Üç kral, eski Yakındoğu’da gelişmiş astronomi - astrolojinin etkileri üzerinden yorumlanabilir. Bu üçü, hem Sümer hem de Mısır astronomisinde bilinen, Orion takımyıldızının kemerini oluşturan üç büyük yıldız aslında: Alnilam, Alnitak ve Mintaka. Bu üç büyük yıldız, sonraları Yunan ve Roma kültürlerinde Orion’un Kemeri veya Üç Kral olarak anılır. Daha önce burada yazdığım, Mısır’daki üç baba piramidin uçları da bu yıldızlara bakar. Bana yıldızlardan bahset ey okur, o kayıp gemicilerden, henüz kurumamış haritalardan, durmadan yanan kandillerden, yorulmak bilmeyen sonsuz denizden bahset.
Herkes kendince bir şey anlar dinden. Katolikler, 6 Ocak’ta kabul edilen Epifani’yi, 25 Aralık’taki Noel’e uydurabilmek için ara zamanı İsa’nın doğum dönemi gibi düşünüp kutlar sonraları; kutlu doğum haftası gibi. Aslında bu on iki günlük süreç de Paganların, on iki günlük kış gündönümü bayramından gelir. Tüm dinler benzer birbirine, takipçilerini yitirene mitoloji denir. Ben en gerideki müthiş bilgiyi severim. Yıl ve yılkı dedim ya, oradaki vahşi bilgiyi.
Ocak, yılın ilk ayı. Ev anlamına da gelir, severim. Bir şey pişirmeye yarayan düzenek; ateşle ilgili. Niye, çünkü eski Türkçe od ateştir, odak (yazmıştım hatırla) üzerinden ocak olur. Çünkü ev, bir şey pişince evdir, mutfak penceresine yemek buğusu vursa gerektir.
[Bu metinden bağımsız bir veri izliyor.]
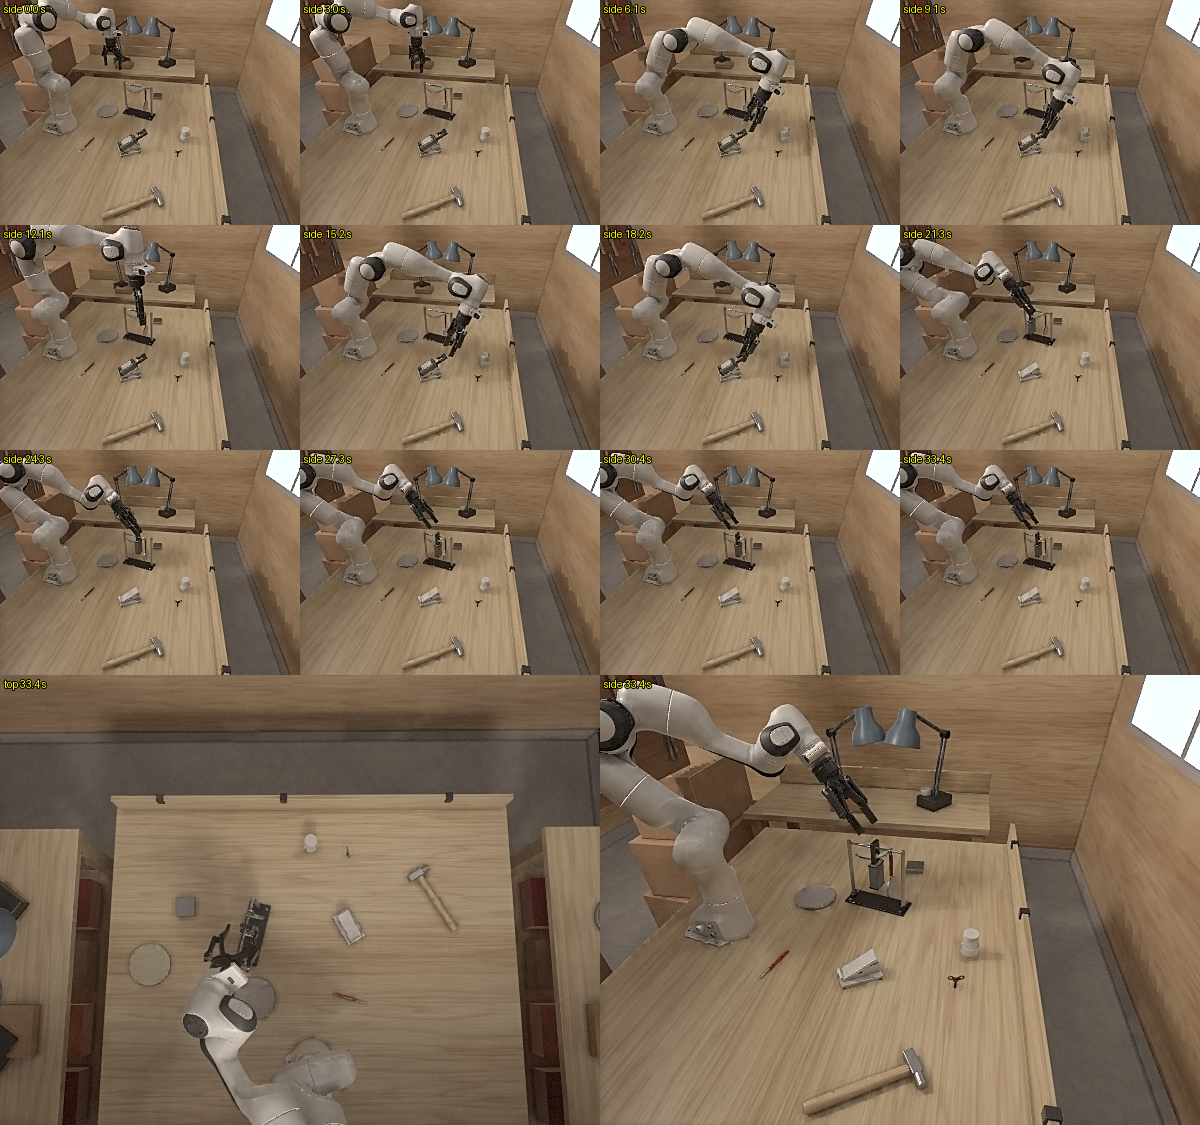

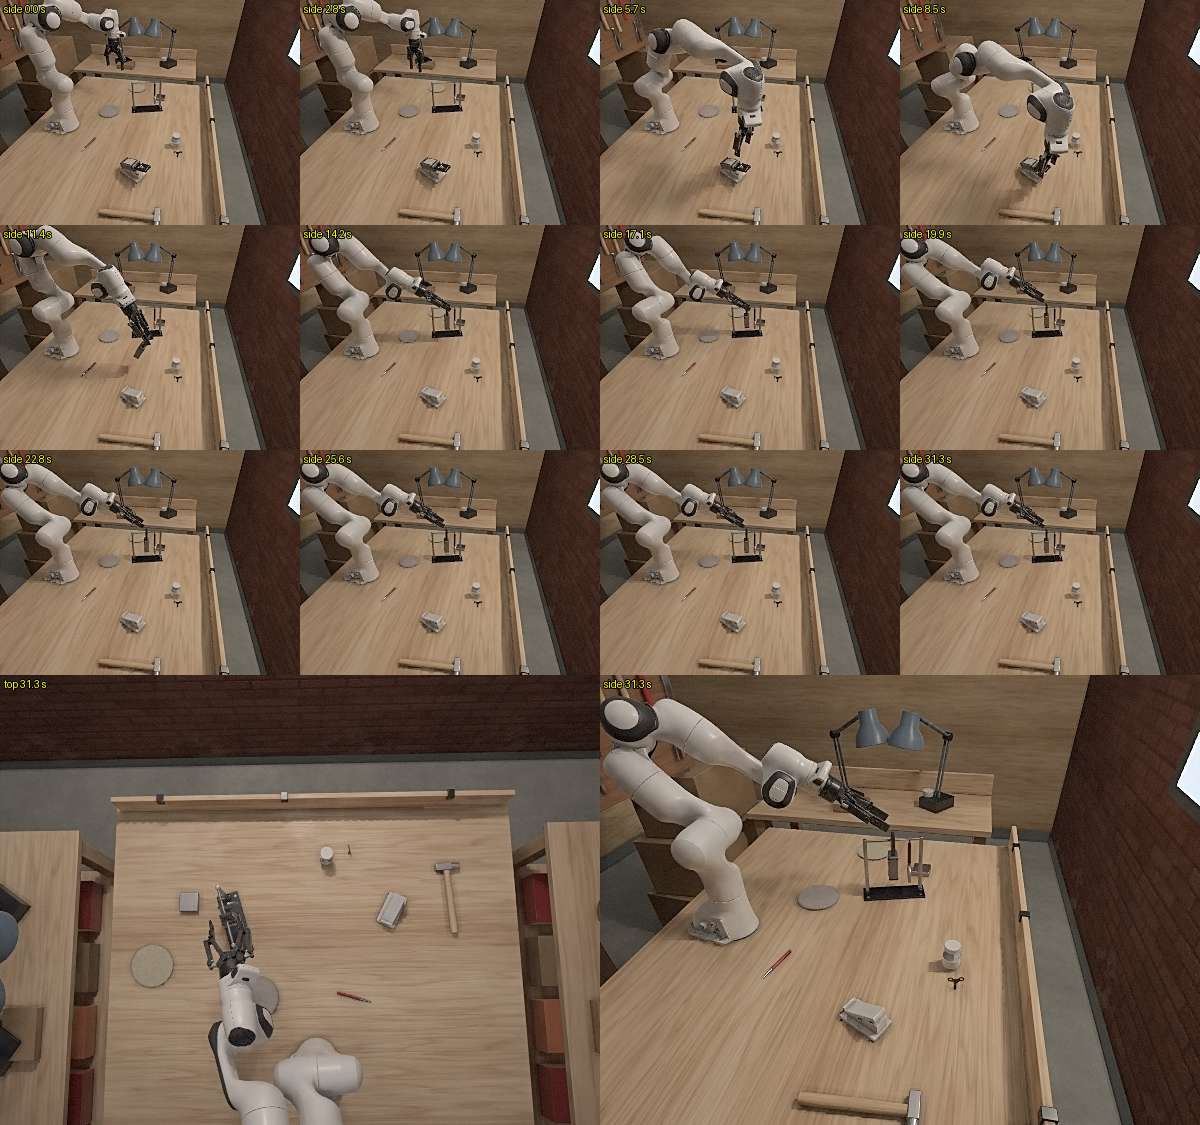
Ocak deyince, ülkü ocağı var, hiç gitmedim. Halk zemheri der, Rumi takvimde kanunisani; Latin arkadaşlar undecim der, on birinci demek; un, birdir, one’a dönüşür. Ocak İngilizce January: Roma inancında evlerin kapısını bekleyen tanrının adıdır Ianus. İanua, kapı. Ianuarius giriş gibi; oradan January olur. Bu Ianus, ikiyüzlüdür (kötü anlamda demiyorum, iki başlıdır adam), bir yüzü geçmişe, diğeri geleceğe bakar. Çünkü geçmişe bakmayan geleceği anlayamaz.
Tarikat mekânlarına ocak denir. Sonra Türk Ocağı var Beyazıt’ta, kahvesini severim. Tabii bir Çorlulu Ali Paşa’da kahve daha kraldır; hem de üç kral falan değil, tek başına kral... Gider misin arada, nargile falan? Öyledir ki kahvesi, içtikçe içersin, güzelim köpük hep üsttedir. Üstelik burada hesap getirmez garsonlar. Eski bilgi, unuttuğumuz; dürüstlük esastır. Kapıya yanaşır, yediğini içtiğini “yalansız” söylersin. Orada, nargilelerin yanında, yosunlu mezar taşlarının önünde, közlerin kırmızısında bekleyen matematik profesörü, her şeyi anında hesaplar, hayırlı işler demeden gitme yalnız, bozuk atar.
Cevher çıkarılan yerlere de ocak derler. Çok canı yanan için ocağı söndü denir; canı yanan sağlık ocağına gider. Anadolu’da hastaneye halen sağlık ocağı diyenler var, ne güzel. İncir ağacının kökleri yayılmayı sever, güçlü olduğu için önüne çıkanı sürüyüp çatlatır, bir evin yakınında incir varsa kapıdaki İanus ne etsin, temelinden götürür; bu yüzden eskiler, birinin hali beterse ocağına incir ağacı dikerler, böyle bir “deyim” bulmuşlar, güzel. Kültür, “deyiş”; sanat demek isteyiştir.
Ocağın en güzel yanı da kimi cumartesi günleri, kar ayazından önce, günün son saatlerindeki hafif turuncu kış ışığıdır... O ışıkta ısınıyorum bahara kadar! Benim gibi kış sevmezler, siz de dayanın!